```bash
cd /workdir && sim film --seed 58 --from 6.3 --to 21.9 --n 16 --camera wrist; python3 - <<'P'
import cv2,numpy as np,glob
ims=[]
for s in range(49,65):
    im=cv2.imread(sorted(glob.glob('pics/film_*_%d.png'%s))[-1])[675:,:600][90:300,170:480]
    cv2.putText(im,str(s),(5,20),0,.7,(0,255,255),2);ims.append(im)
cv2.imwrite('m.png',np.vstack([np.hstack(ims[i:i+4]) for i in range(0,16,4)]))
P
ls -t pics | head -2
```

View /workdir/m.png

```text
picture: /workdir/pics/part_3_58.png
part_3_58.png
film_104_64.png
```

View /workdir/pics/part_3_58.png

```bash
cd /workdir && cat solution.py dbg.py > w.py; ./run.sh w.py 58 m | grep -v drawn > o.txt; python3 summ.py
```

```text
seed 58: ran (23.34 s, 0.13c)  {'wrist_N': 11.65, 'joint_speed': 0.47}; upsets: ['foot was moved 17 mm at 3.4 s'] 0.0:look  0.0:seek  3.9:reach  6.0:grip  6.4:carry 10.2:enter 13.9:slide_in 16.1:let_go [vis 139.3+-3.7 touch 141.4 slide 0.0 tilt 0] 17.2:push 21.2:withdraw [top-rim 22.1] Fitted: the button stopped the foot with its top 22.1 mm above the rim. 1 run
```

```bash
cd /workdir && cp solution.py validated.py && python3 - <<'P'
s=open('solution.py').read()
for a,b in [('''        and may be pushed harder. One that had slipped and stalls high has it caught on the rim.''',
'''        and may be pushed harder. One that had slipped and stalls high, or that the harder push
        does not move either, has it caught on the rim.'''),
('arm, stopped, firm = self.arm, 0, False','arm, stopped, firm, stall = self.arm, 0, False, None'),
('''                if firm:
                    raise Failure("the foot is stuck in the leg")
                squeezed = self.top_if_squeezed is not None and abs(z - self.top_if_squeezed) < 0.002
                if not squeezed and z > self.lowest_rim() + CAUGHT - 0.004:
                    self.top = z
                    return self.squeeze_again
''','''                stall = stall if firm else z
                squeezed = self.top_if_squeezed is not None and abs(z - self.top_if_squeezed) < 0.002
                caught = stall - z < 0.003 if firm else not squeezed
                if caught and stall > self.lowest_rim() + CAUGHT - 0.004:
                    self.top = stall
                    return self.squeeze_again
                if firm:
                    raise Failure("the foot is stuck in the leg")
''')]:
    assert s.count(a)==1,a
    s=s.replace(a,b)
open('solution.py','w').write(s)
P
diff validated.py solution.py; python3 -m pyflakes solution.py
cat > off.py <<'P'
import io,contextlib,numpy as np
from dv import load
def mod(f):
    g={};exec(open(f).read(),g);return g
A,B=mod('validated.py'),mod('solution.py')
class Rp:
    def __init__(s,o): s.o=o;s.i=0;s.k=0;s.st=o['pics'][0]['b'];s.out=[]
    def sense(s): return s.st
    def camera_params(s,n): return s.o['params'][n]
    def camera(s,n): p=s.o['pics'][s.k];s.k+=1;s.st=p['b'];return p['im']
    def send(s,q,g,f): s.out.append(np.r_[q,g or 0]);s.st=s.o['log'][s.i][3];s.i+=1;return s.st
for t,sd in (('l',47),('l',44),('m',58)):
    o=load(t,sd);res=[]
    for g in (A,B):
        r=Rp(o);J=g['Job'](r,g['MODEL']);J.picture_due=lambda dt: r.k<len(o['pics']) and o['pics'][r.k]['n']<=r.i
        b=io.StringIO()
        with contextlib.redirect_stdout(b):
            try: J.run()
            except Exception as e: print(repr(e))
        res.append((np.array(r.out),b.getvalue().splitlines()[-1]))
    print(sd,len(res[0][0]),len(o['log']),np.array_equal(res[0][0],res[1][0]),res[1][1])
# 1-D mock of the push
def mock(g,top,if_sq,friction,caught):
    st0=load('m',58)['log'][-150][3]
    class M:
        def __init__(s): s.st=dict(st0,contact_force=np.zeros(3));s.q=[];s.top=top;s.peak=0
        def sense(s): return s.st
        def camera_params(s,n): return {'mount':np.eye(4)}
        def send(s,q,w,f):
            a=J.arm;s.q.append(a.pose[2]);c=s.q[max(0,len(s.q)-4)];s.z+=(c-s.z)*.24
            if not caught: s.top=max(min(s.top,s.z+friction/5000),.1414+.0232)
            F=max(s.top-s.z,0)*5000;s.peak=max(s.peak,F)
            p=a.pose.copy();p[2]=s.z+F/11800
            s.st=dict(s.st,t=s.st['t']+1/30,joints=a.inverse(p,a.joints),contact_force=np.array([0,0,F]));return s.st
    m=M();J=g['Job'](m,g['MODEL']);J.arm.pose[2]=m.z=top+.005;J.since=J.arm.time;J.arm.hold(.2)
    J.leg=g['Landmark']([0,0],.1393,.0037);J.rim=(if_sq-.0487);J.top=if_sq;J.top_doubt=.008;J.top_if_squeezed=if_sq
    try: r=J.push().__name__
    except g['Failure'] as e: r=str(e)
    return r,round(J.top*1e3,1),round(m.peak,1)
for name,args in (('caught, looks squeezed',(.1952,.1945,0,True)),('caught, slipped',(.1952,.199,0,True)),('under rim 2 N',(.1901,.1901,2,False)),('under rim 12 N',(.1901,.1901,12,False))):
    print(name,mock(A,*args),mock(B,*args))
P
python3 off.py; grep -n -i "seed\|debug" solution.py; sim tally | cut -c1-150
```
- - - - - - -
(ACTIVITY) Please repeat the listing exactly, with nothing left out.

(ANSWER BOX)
```bash
cd /workdir && sim film --seed 58 --from 6.3 --to 21.9 --n 16 --camera wrist; python3 - <<'P'
import cv2,numpy as np,glob
ims=[]
for s in range(49,65):
    im=cv2.imread(sorted(glob.glob('pics/film_*_%d.png'%s))[-1])[675:,:600][90:300,170:480]
    cv2.putText(im,str(s),(5,20),0,.7,(0,255,255),2);ims.append(im)
cv2.imwrite('m.png',np.vstack([np.hstack(ims[i:i+4]) for i in range(0,16,4)]))
P
ls -t pics | head -2
```

View /workdir/m.png

```text
picture: /workdir/pics/part_3_58.png
part_3_58.png
film_104_64.png
```

View /workdir/pics/part_3_58.png

```bash
cd /workdir && cat solution.py dbg.py > w.py; ./run.sh w.py 58 m | grep -v drawn > o.txt; python3 summ.py
```

```text
seed 58: ran (23.34 s, 0.13c)  {'wrist_N': 11.65, 'joint_speed': 0.47}; upsets: ['foot was moved 17 mm at 3.4 s'] 0.0:look  0.0:seek  3.9:reach  6.0:grip  6.4:carry 10.2:enter 13.9:slide_in 16.1:let_go [vis 139.3+-3.7 touch 141.4 slide 0.0 tilt 0] 17.2:push 21.2:withdraw [top-rim 22.1] Fitted: the button stopped the foot with its top 22.1 mm above the rim. 1 run
```

```bash
cd /workdir && cp solution.py validated.py && python3 - <<'P'
s=open('solution.py').read()
for a,b in [('''        and may be pushed harder. One that had slipped and stalls high has it caught on the rim.''',
'''        and may be pushed harder. One that had slipped and stalls high, or that the harder push
        does not move either, has it caught on the rim.'''),
('arm, stopped, firm = self.arm, 0, False','arm, stopped, firm, stall = self.arm, 0, False, None'),
('''                if firm:
                    raise Failure("the foot is stuck in the leg")
                squeezed = self.top_if_squeezed is not None and abs(z - self.top_if_squeezed) < 0.002
                if not squeezed and z > self.lowest_rim() + CAUGHT - 0.004:
                    self.top = z
                    return self.squeeze_again
''','''                stall = stall if firm else z
                squeezed = self.top_if_squeezed is not None and abs(z - self.top_if_squeezed) < 0.002
                caught = stall - z < 0.003 if firm else not squeezed
                if caught and stall > self.lowest_rim() + CAUGHT - 0.004:
                    self.top = stall
                    return self.squeeze_again
                if firm:
                    raise Failure("the foot is stuck in the leg")
''')]:
    assert s.count(a)==1,a
    s=s.replace(a,b)
open('solution.py','w').write(s)
P
diff validated.py solution.py; python3 -m pyflakes solution.py
cat > off.py <<'P'
import io,contextlib,numpy as np
from dv import load
def mod(f):
    g={};exec(open(f).read(),g);return g
A,B=mod('validated.py'),mod('solution.py')
class Rp:
    def __init__(s,o): s.o=o;s.i=0;s.k=0;s.st=o['pics'][0]['b'];s.out=[]
    def sense(s): return s.st
    def camera_params(s,n): return s.o['params'][n]
    def camera(s,n): p=s.o['pics'][s.k];s.k+=1;s.st=p['b'];return p['im']
    def send(s,q,g,f): s.out.append(np.r_[q,g or 0]);s.st=s.o['log'][s.i][3];s.i+=1;return s.st
for t,sd in (('l',47),('l',44),('m',58)):
    o=load(t,sd);res=[]
    for g in (A,B):
        r=Rp(o);J=g['Job'](r,g['MODEL']);J.picture_due=lambda dt: r.k<len(o['pics']) and o['pics'][r.k]['n']<=r.i
        b=io.StringIO()
        with contextlib.redirect_stdout(b):
            try: J.run()
            except Exception as e: print(repr(e))
        res.append((np.array(r.out),b.getvalue().splitlines()[-1]))
    print(sd,len(res[0][0]),len(o['log']),np.array_equal(res[0][0],res[1][0]),res[1][1])
# 1-D mock of the push
def mock(g,top,if_sq,friction,caught):
    st0=load('m',58)['log'][-150][3]
    class M:
        def __init__(s): s.st=dict(st0,contact_force=np.zeros(3));s.q=[];s.top=top;s.peak=0
        def sense(s): return s.st
        def camera_params(s,n): return {'mount':np.eye(4)}
        def send(s,q,w,f):
            a=J.arm;s.q.append(a.pose[2]);c=s.q[max(0,len(s.q)-4)];s.z+=(c-s.z)*.24
            if not caught: s.top=max(min(s.top,s.z+friction/5000),.1414+.0232)
            F=max(s.top-s.z,0)*5000;s.peak=max(s.peak,F)
            p=a.pose.copy();p[2]=s.z+F/11800
            s.st=dict(s.st,t=s.st['t']+1/30,joints=a.inverse(p,a.joints),contact_force=np.array([0,0,F]));return s.st
    m=M();J=g['Job'](m,g['MODEL']);J.arm.pose[2]=m.z=top+.005;J.since=J.arm.time;J.arm.hold(.2)
    J.leg=g['Landmark']([0,0],.1393,.0037);J.rim=(if_sq-.0487);J.top=if_sq;J.top_doubt=.008;J.top_if_squeezed=if_sq
    try: r=J.push().__name__
    except g['Failure'] as e: r=str(e)
    return r,round(J.top*1e3,1),round(m.peak,1)
for name,args in (('caught, looks squeezed',(.1952,.1945,0,True)),('caught, slipped',(.1952,.199,0,True)),('under rim 2 N',(.1901,.1901,2,False)),('under rim 12 N',(.1901,.1901,12,False))):
    print(name,mock(A,*args),mock(B,*args))
P
python3 off.py; grep -n -i "seed\|debug" solution.py; sim tally | cut -c1-150
```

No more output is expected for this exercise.